The IPPR called on the government to introduce a retraining allowance of up to £2,000 (US$2,504) for those replaced by machines and for the newly created apprenticeship levy to be turned into a £5 billion-per-year skills levy offering special help to the regions furthest away from London.
“Britain can’t afford to ignore the huge changes that will transform our labour market in the coming years,” IPPR senior research fellow Joe Dromey said.
“If we don’t retrain Britain’s workforce with the skills they need for the future we are likely to end up with a society where a small number prosper while many are left behind. This doesn’t mean everyone going to university, far from it, but it does mean a much greater focus on supporting adults to retrain and up-skill, rather than focusing only on young people,” he said.
The think tank said that adults who had left full-time education without any qualifications were almost twice as likely as university graduates to be unemployed one year after being made redundant — making them especially in need of help to retrain.
The IPPR said its analysis showed that jobs in London and the southeast were more resilient to automation than those in the rest of the country.

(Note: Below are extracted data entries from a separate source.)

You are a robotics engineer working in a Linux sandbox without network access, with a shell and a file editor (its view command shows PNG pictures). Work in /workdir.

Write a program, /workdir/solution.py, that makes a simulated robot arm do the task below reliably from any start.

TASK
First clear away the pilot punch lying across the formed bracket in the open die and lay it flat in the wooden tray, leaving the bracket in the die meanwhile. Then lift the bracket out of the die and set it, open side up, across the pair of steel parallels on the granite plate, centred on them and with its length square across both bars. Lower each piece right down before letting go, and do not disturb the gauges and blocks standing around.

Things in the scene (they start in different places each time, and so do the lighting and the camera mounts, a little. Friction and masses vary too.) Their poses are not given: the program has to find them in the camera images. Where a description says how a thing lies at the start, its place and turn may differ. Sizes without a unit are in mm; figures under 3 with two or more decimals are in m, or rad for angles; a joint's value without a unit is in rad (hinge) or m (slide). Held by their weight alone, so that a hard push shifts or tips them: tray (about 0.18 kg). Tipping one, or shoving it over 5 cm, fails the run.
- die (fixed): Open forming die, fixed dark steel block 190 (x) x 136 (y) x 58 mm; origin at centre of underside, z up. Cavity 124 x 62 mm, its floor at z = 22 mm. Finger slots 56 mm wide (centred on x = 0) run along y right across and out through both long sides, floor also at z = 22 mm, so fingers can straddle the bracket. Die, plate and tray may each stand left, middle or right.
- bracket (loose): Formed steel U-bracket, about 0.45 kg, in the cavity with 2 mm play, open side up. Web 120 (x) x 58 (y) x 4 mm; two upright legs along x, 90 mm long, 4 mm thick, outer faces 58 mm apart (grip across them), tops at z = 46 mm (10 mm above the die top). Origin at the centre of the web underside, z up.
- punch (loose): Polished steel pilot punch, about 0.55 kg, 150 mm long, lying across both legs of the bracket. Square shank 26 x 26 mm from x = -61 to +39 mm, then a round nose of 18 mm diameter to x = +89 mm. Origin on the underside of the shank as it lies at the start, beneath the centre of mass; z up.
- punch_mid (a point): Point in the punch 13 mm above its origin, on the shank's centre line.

The think tank said the £2,000 retraining allowance should be paid to workers who lacked “A-levels” or their equivalent, with better qualified workers eligible for up to £1,000 for retraining provided they matched the amount with their own contribution.
The cost of £164 million per year could be recouped by reducing the tax free allowance for redundancy payments, the report said.
It said that the skills levy should be set at 0.5 percent of the payroll for employers with more than 50 staff members and 1 percent for those employing more than 250.
A quarter of the £5 billion per year raised would be allocated to a regional skills fund, it said.